Abstract

Repression, defined as a process by which threatening information is kept out of conscious awareness, has long been a topic in the chronic pain literature. Emerging in psychodynamic theories, chronic pain is thought to arise from repressed emotions that are converted into physical symptoms; this notion seems to account for much anecdotal evidence and has received empirical support from work with Minnesota Multiphasic Personality Inventory (Hathaway & McKinley, 1943) profiles—particularly the conversion-V. However, the construct validity of this profile among pain patients has been called into question. The emergence of the cognitive-behavioral model of chronic pain ignited a proliferation of research, but because it rejected psychodynamic pain theory, investigation of repression was largely suspended. This lapse leaves unexplained—almost unrecognized—findings that a plurality of chronic pain patients are characterized by constrained emotion, and that repressed, inhibited, and denied negative emotions or traumatic memories have a profound impact on chronic pain.
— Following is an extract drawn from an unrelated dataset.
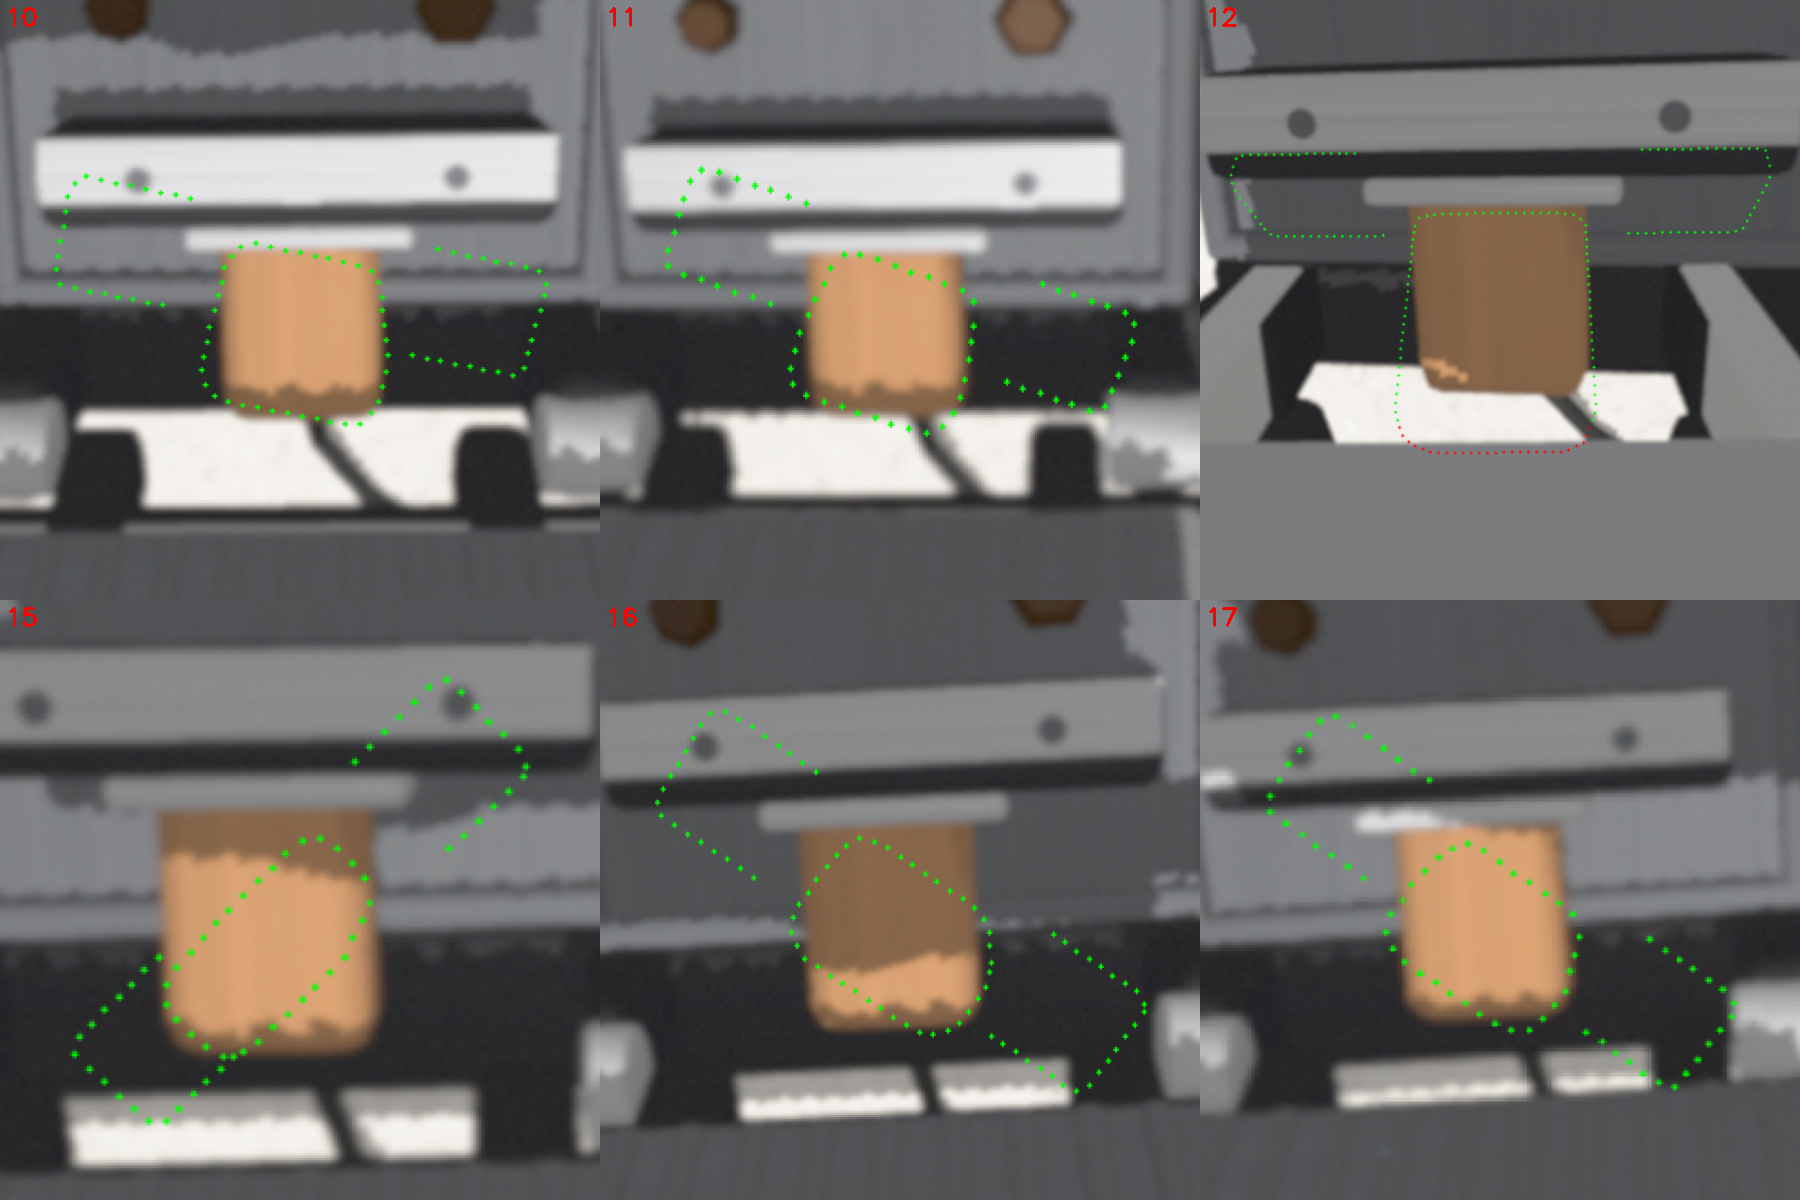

To address these important phenomena and to reinvigorate research, three methods are proposed: (a) expand current empirical clustering procedures, which rely on the Multidimensional Pain Inventory (Kerns, Turk, Rudy, 1985) with measures of defensiveness to isolate patients who report high pain/disability and deny negative affect; (b) employ Weinberger and colleagues' 1979 1990 “repressive style” to examine the responses of repressor pain patients; (c) pursue Pennebaker and colleagues' 1986 1988 theory about disclosure of traumatic events to examine effects of inhibition and disinhibition on persistent pain. Although an integrated model may be premature, it is argued that repression should receive renewed appreciation; it was never really absent, just forgotten.